Sabtu, 13 Juni 2026 | 14:02
NEWS

Refleksi Hari Pers Nasional (HPN) 2026

Putusan MK Sudah Jelas, Kenapa Wartawan Tetap Terancam?

Putusan MK Sudah Jelas, Kenapa Wartawan Tetap Terancam?
Dosen Kriminologi FISIP Universitas Indonesia, Dr. Bagus Sudarmanto (Dok Askara)

ASKARA - Putusan Mahkamah Konstitusi (MK) terkait perlindungan wartawan dinilai sebagai langkah progresif bagi kebebasan pers, namun masih menyisakan persoalan serius pada tataran implementasi. Tanpa pedoman teknis yang jelas dan koordinasi lintas institusi, putusan tersebut berisiko berhenti sebagai norma hukum simbolik dan belum sepenuhnya dirasakan manfaatnya oleh wartawan di lapangan.

Hal itu disampaikan Dosen Kriminologi FISIP Universitas Indonesia, Dr. Bagus Sudarmanto, dalam refleksi Hari Pers Nasional (HPN) 2026 bertajuk “Mendedah Putusan MK: Perlindungan Wartawan antara Norma dan Realitas”. Menurutnya, MK telah menafsirkan ulang Pasal 8 UU Nomor 40 Tahun 1999 tentang Pers dengan menegaskan bahwa perlindungan wartawan harus bersifat operasional, bukan sekadar deklaratif.

“Putusan MK berupaya menutup ruang kriminalisasi kerja jurnalistik yang selama ini kerap dilakukan melalui instrumen hukum pidana dan perdata. Namun tantangan terbesarnya justru ada pada tahap pelaksanaan,” ujar Bagus, Minggu (25/1).

Ia menjelaskan, secara substantif MK menegaskan bahwa karya jurnalistik yang sesuai kode etik tidak dapat langsung diproses secara pidana atau perdata. Setiap sengketa pers, kata dia, wajib diselesaikan terlebih dahulu melalui mekanisme internal pers, seperti hak jawab, hak koreksi, dan penilaian Dewan Pers sebagai bentuk pendekatan restorative justice.

Namun demikian, Bagus menilai lemahnya kepatuhan aparat penegak hukum masih menjadi persoalan utama. “Sepanjang 2025, Dewan Pers mencatat penyediaan 118 ahli pers untuk perkara yang diproses di kepolisian dan pengadilan. Ini menunjukkan pendekatan pidana masih dominan, meski kerangka perlindungan konstitusional sudah diperkuat,” katanya.

Ia juga menyoroti lonjakan signifikan pengaduan masyarakat ke Dewan Pers. Data menunjukkan hingga November 2025 terdapat 1.166 aduan, meningkat tajam dibandingkan tahun-tahun sebelumnya. Menurut Bagus, kondisi ini mencerminkan meningkatnya kepercayaan publik, sekaligus tantangan kapasitas kelembagaan Dewan Pers.

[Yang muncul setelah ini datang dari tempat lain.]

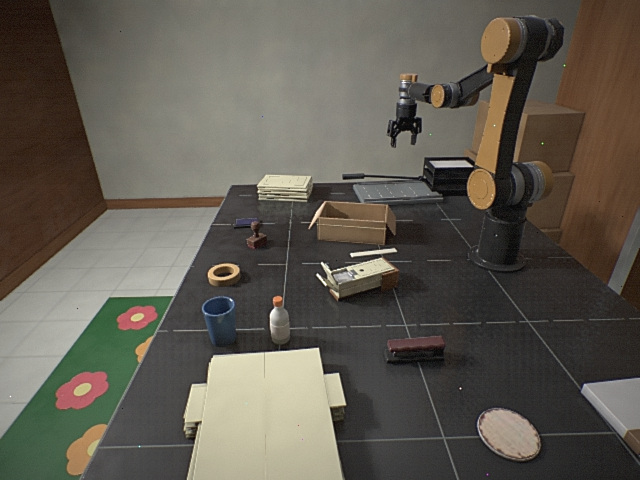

“Tanpa dukungan negara berupa penguatan anggaran, SDM, dan mekanisme penyelesaian cepat, beban Dewan Pers justru bisa melemahkan tujuan perlindungan wartawan itu sendiri,” ujarnya.

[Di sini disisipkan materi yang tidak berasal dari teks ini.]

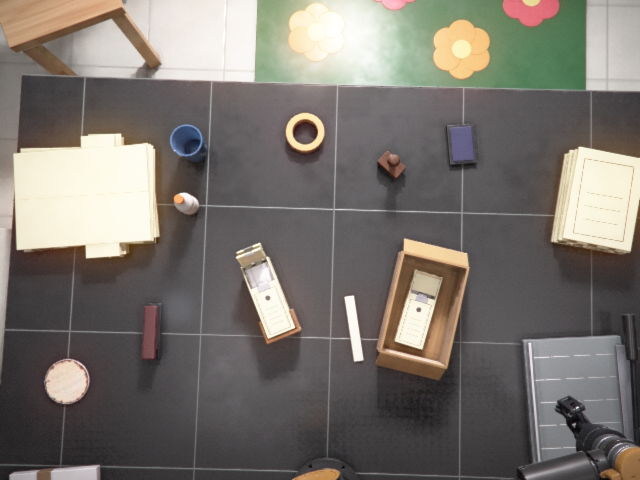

Selain itu, Bagus menilai masih adanya ambiguitas definisi wartawan di era digital. Ia menilai perlindungan hukum seharusnya mempertimbangkan pendekatan fungsional, bukan semata status formal, mengingat berkembangnya jurnalisme warga, kontributor lepas, dan kreator independen yang menjalankan fungsi jurnalistik.

“Pengalaman internasional menunjukkan bahwa perlindungan kebebasan pers diberikan kepada siapa pun yang menjalankan fungsi jurnalistik, dengan tetap menjunjung etika dan tanggung jawab publik,” jelasnya.

Bagus menegaskan bahwa perlindungan hukum tidak boleh dimaknai sebagai kekebalan hukum. “Perlindungan bukan impunitas. Ia harus berjalan seiring dengan penegakan etika jurnalistik agar pers tetap memiliki legitimasi sosial,” katanya.

Menutup refleksinya, Bagus menyatakan bahwa Putusan MK seharusnya menjadi awal fase baru penguatan kemerdekaan pers di Indonesia. “Tanpa kebijakan turunan yang jelas dan komitmen lintas institusi, putusan ini berisiko hanya menjadi norma deklaratif. Di sinilah negara, pers, aparat hukum, dan masyarakat diuji bersama,” pungkasnya.